Gang members will be given a choice of going straight or staying in gaol until they qualify for New Zealand superannuation.

It is going to be a long hard struggle to get on top of crime.

There seems to have been a political mindset that crime is part of the New Zealand scene and that we have to accept it.

That attitude has created serious problems when you combine it with a prevailing wisdom that somehow young people are not responsible for their actions - especially if they are drunk or drugged.

It is a community problem that the police on their own cannot hope to solve.

Communities usually know where the trouble lies.

The blanket of silence should be lifted and the troublemakers should be reported when they break the law.

Citizens have the right to feel safe in their homes and on the streets.

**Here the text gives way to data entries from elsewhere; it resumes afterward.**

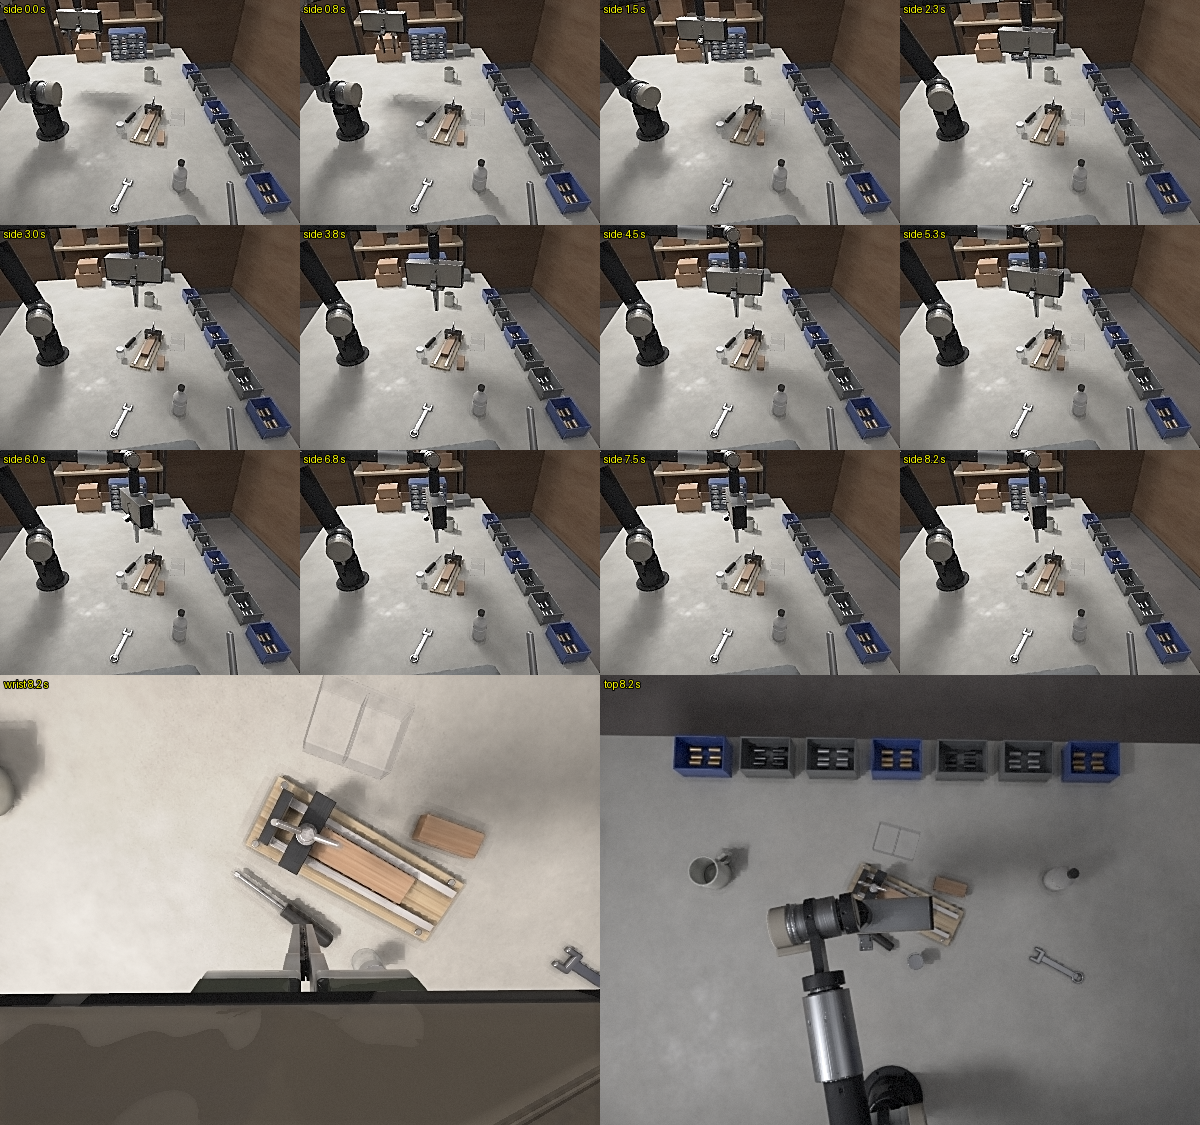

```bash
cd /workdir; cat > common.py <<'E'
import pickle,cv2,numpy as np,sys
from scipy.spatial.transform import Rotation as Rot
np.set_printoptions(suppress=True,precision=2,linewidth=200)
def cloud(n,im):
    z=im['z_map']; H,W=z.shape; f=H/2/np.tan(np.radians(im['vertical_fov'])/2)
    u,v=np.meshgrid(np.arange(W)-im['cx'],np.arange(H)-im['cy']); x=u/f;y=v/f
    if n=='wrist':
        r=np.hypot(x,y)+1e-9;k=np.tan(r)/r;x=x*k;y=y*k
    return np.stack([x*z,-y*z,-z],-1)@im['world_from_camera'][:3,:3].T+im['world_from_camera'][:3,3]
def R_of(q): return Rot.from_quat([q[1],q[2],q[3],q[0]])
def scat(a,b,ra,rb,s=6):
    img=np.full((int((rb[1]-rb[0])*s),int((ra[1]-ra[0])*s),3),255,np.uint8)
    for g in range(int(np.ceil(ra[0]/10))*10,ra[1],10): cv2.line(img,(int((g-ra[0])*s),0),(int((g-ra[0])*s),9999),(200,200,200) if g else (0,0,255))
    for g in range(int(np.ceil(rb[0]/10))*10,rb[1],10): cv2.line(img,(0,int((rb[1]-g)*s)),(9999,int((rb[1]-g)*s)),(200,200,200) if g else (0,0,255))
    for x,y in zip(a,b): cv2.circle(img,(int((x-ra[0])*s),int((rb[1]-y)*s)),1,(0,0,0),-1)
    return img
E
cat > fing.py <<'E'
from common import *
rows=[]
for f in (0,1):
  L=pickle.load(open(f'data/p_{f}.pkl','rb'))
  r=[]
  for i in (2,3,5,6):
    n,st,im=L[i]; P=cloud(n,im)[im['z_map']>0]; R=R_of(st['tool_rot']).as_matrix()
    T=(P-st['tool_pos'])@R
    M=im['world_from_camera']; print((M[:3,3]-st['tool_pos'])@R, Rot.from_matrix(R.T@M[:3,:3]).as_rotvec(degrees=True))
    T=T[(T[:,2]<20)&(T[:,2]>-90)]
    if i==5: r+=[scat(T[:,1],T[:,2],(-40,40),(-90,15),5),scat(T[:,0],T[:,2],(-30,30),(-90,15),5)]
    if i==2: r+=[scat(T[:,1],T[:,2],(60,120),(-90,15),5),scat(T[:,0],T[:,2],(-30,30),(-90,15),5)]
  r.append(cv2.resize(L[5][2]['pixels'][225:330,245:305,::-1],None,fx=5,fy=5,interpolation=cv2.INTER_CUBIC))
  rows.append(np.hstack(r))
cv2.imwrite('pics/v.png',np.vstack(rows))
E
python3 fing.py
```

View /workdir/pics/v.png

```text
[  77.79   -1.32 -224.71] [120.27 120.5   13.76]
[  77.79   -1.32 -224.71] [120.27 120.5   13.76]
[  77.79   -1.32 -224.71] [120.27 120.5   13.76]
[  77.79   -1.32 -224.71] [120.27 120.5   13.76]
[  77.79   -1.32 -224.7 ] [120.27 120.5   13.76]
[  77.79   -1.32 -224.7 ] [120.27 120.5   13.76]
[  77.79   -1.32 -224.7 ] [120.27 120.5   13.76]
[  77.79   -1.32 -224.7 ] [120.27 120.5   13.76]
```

There is another area in which some extra protection is needed and that is Investment and savings.

Over the past few months thousands of people have lost billions of dollars through finance and property company collapses and repayment moratoriums.

Many of those affected have been the elderly. Some have lost everything.

They are the people who tried to prepare themselves financially for their retirement years.

And the system has failed them.

What has emerged is that billions have been frittered away by smart aleck money men at the public’s expense.

Will anyone have to answer for the failure of these ventures?

Will they have to give up their mansions?

Do not hold your breath!

This is the stuff of real scandal – we are talking billions of dollars - not the trivia and trawling through used laundry lists that obsess our media.

Where were the media warnings that might have helped people?

The media certainly brought no critical reporting to the finance and property sector when it might have done some good.

The outcome is that if you buy a dodgy car in New Zealand the chances are you can get some redress.

But if you invest in a financial enterprise then you are on your own.

Similarly, the agencies that were supposed to protect the public, such as the Securities Commission, were forced to be paper tigers because their hands are tied by the lack of laws with teeth.

The bottom line is this; despite their best efforts and sacrifices people through no fault of their own have been left financially exposed.

New Zealand First is looking at a system within the banking industry to guarantee deposits up to $100,000.

They would have to be in New Zealand-owned institutions and operate under strict guidelines.

Kiwibank and TSB are two such institutions we would look at.

The point is that we are a savings poor country.

We have relied too much on the savings of other countries.

It has to be more attractive for people to invest in their own country and to know that their investments are protected.

We are not talking about speculation. We are talking about savings and investing those savings in the growth and development of this country.

We must have faith in ourselves and go back to being nation builders.

New Zealand First is under attack by some vested interests because we are standing firmly in their way. We will not let them reduce your benefits or sell your assets ever again.

In a few weeks, as tax cuts take effect for working New Zealanders, those on superannuation will get a major windfall.

For married couples this means just under $23 a week, with adjusted amounts for other rates of New Zealand Superannuation.

We said your superannuation needed to be higher – and it is.

But our commitment does not stop there. This coming election is about the really basic issues.

It's about the survival of ordinary people in the face of oil price shocks, exorbitant interest rates, price rises, increased crime and threatened unemployment.

You hold the future of this country in your hands. Remember the quote at the start of this speech by John William Fletcher – that pious God-fearing man of the eighteenth century.

“Deeds and not words shall speak to me”.

New Zealand First offers deeds. We need your help to deliver more.